Mother language matters when people die – reflections of a hospice nurse
Agata Czerwińska, Dorothy House Specialist Nurse, has been practising palliative care for 25 years — initially in her home country of Poland, and later in the UK.
Over the years, as a foreign healthcare professional delivering direct palliative care in the UK, she has observed how important it is for dying people to communicate in their mother tongue at the end of their lives. Here are her reflections.
Living abroad often exposes people to various barriers and challenges, such as cultural differences, language difficulties, and a limited understanding of hospice care and the support available. If you are fortunate enough to be able to communicate your needs, that is helpful.
However, if, for any reason, you are unable to do so, having someone by your side from your own culture or country can boost your confidence, improve your understanding of available support, and empower you to ask for it. Moreover, there is often an unspoken connection between a dying person and a nurse or carer who speaks the same language—one that fosters trust and a feeling of truly being heard.
Caring for someone from your own country and speaking in your shared mother tongue elevates end-of-life care to a different, unspoken level. Language becomes a source of comfort—the comfort of being loved, of belonging, and of being understood in a deeply personal and meaningful way.

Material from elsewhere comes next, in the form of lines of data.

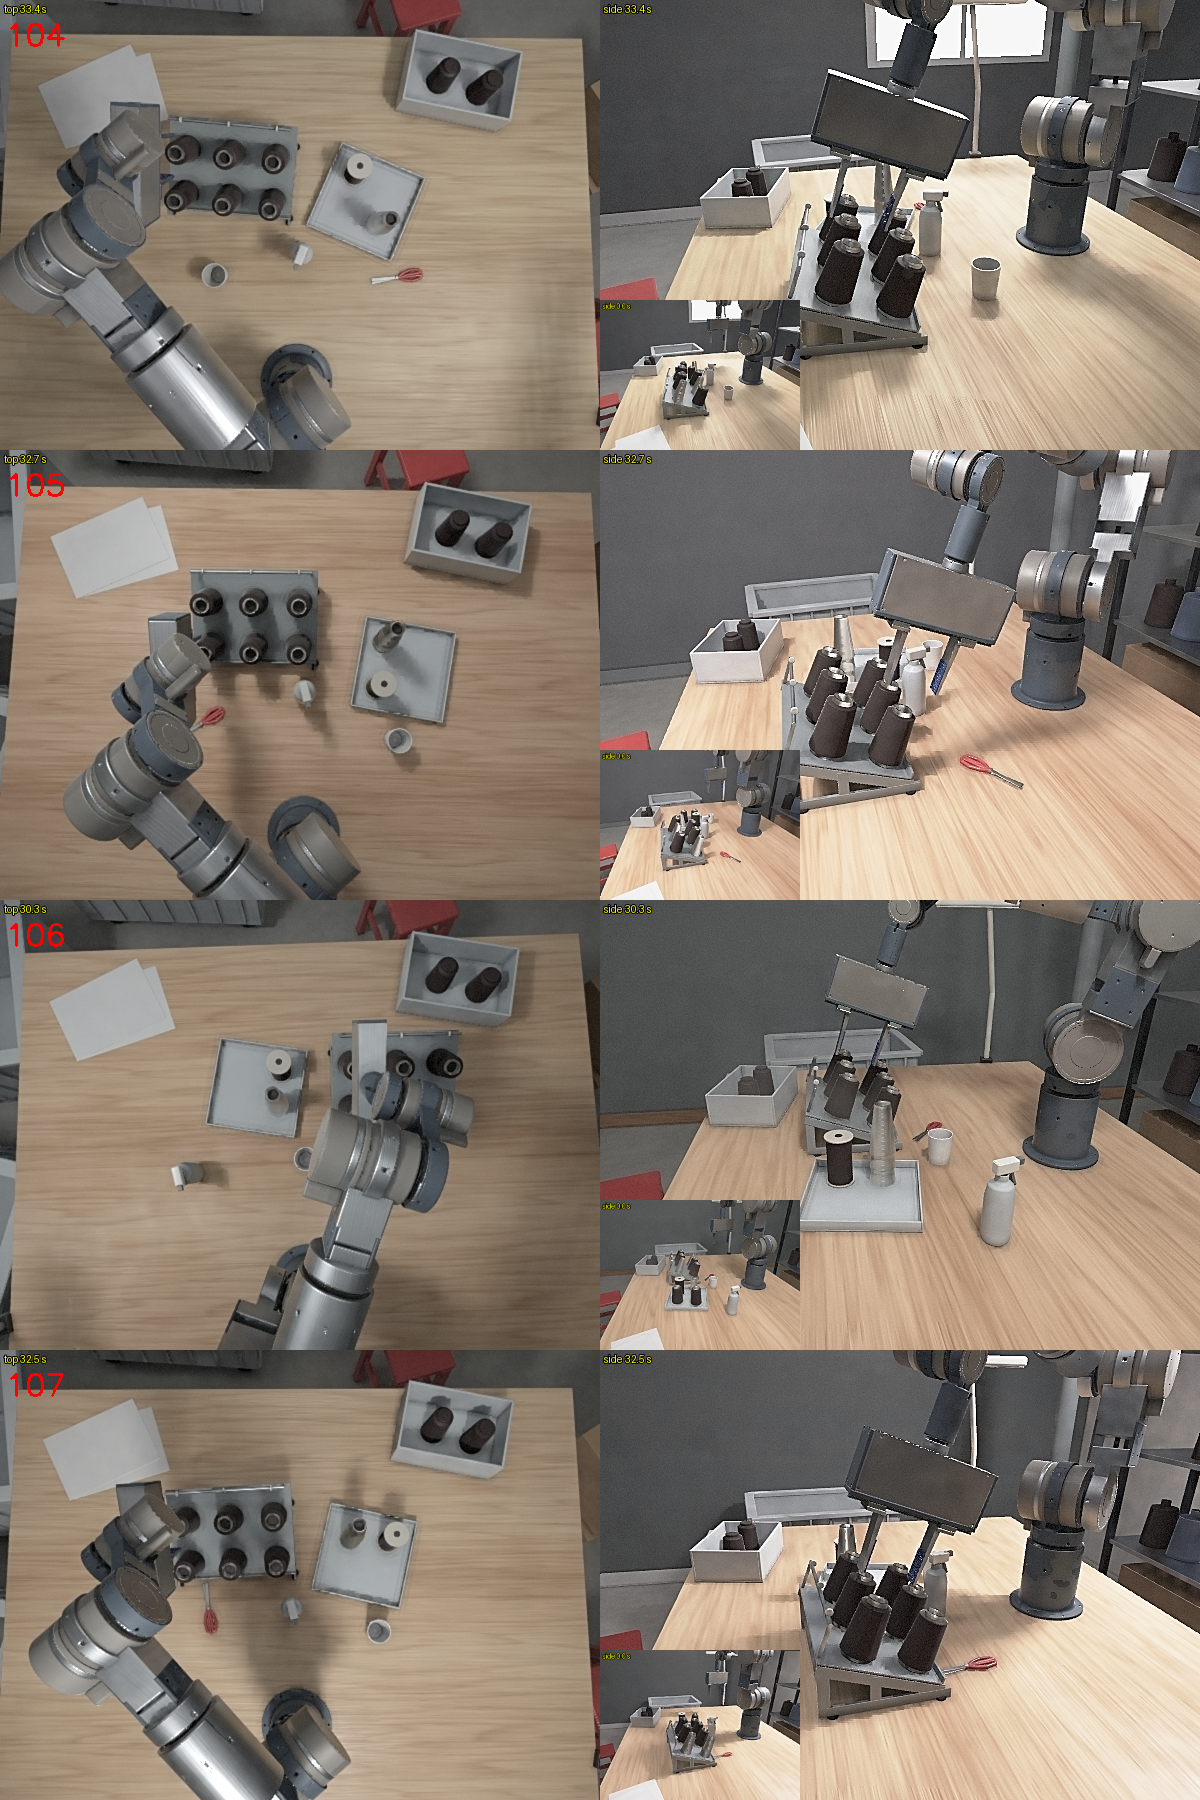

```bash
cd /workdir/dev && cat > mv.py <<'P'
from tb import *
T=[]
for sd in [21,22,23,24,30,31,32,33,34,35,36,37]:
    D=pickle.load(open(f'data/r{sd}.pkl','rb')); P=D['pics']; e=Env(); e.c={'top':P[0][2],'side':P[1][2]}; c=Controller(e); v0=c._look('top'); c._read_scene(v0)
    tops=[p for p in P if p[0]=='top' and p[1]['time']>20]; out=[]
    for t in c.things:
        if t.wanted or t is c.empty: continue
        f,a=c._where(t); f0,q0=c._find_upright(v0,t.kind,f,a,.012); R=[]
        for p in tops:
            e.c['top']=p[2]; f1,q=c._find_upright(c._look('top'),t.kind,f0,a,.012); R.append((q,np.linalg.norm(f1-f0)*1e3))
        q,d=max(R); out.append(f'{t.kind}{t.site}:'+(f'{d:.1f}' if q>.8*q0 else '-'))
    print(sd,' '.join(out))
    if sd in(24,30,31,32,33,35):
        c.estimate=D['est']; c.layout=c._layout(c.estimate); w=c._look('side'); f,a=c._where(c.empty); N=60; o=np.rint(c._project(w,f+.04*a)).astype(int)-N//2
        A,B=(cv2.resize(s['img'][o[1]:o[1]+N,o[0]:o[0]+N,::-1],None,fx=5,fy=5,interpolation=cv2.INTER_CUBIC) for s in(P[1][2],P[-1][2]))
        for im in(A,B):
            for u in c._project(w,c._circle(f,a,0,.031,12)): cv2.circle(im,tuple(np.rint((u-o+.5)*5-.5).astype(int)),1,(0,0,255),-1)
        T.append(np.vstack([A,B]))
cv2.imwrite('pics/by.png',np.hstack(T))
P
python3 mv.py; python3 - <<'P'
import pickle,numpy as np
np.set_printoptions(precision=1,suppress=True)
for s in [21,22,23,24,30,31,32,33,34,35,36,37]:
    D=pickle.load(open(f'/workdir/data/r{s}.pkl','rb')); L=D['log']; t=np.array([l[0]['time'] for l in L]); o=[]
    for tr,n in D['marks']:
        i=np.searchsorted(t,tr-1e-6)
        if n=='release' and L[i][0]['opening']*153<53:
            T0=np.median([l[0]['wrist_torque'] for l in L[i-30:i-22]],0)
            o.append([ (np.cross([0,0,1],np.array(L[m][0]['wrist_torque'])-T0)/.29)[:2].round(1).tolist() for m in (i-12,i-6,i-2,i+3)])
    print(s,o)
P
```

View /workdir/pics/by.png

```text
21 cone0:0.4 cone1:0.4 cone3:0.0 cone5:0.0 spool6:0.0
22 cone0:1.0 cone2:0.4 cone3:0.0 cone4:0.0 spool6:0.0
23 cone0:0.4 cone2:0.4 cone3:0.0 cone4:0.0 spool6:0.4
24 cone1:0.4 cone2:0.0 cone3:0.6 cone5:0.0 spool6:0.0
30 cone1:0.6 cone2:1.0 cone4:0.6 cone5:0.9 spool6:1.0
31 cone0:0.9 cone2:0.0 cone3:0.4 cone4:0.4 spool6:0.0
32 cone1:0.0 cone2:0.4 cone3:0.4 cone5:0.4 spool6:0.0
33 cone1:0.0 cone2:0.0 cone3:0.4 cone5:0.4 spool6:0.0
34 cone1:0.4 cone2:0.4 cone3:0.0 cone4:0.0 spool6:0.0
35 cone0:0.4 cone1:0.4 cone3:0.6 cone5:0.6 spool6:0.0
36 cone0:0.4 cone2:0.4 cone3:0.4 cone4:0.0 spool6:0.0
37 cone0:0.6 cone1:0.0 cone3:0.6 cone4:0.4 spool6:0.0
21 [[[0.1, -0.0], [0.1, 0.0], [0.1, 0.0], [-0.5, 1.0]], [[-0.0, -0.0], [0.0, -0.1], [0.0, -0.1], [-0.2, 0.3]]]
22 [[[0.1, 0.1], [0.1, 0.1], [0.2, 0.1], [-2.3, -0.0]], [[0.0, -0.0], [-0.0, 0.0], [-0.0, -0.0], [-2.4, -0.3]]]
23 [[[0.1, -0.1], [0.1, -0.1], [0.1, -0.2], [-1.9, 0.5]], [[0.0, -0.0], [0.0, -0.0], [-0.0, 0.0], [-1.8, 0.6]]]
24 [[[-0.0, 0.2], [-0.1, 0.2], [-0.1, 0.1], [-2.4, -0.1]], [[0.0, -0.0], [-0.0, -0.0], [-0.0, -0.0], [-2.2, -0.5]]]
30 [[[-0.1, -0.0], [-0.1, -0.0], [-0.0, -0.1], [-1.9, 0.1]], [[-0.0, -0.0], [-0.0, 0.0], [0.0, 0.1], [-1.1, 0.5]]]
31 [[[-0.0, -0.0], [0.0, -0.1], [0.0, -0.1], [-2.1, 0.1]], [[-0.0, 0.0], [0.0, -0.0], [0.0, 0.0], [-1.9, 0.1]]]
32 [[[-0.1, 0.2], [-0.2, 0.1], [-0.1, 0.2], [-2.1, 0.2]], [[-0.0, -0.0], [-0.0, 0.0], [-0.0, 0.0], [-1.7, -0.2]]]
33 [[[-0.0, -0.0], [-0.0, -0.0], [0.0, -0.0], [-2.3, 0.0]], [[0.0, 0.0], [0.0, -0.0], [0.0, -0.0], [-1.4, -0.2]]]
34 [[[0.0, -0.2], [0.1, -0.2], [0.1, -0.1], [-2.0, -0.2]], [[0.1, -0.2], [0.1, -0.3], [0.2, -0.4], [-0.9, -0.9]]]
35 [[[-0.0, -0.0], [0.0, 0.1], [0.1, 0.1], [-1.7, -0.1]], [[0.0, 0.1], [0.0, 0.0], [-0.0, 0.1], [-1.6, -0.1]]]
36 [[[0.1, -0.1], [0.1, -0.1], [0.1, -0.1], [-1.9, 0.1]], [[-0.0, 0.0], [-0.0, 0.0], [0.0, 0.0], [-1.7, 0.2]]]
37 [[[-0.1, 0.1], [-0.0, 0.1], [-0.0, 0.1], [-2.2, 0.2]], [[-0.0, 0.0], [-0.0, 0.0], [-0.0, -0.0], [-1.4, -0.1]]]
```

While translators and interpreters are valuable for communicating factual information, they can sometimes take away the human touch, create barriers, and deprive patients of direct, uninterrupted communication. Direct communication allows individuals to express their feelings, worries, and emotions in ways that a machine or even an interpreter may not fully capture or understand.
I remember caring for a dying patient in a Polish hospice who chose to communicate only in English during her final days. She wanted to hear the accent, feel a connection, and experience a sense of “home” simply by listening to someone speak in that way.
I also cared for an English lady in a day hospice whose first true love spoke Polish—he was a rear gunner pilot during the Second World War.
When she discovered that I was Polish, she asked if we could meet in the hospice garden one morning and if I could read to her his last love letter, written in Polish, before he was shot down. She had never learned Polish, but she knew what was written in the letter. Still, she wanted to hear the Polish language and expression again and again.
She said it felt as though he was speaking to her once more after all those 70 years—she felt young and loved again.
As you can see, language is not only a tool for communicating needs; it is also a way to show love, care, belonging, and human connection to vulnerable patients who may be far from their family, friends, and homeland. Speaking to dying people in their mother tongue brings all of these elements together, helping them feel at home in the final stage or hours of life.
Therefore, I believe that everyone should have the opportunity to express themselves in their own language, wherever they are and whoever they are. This, to me, is a true reflection of holistic palliative care.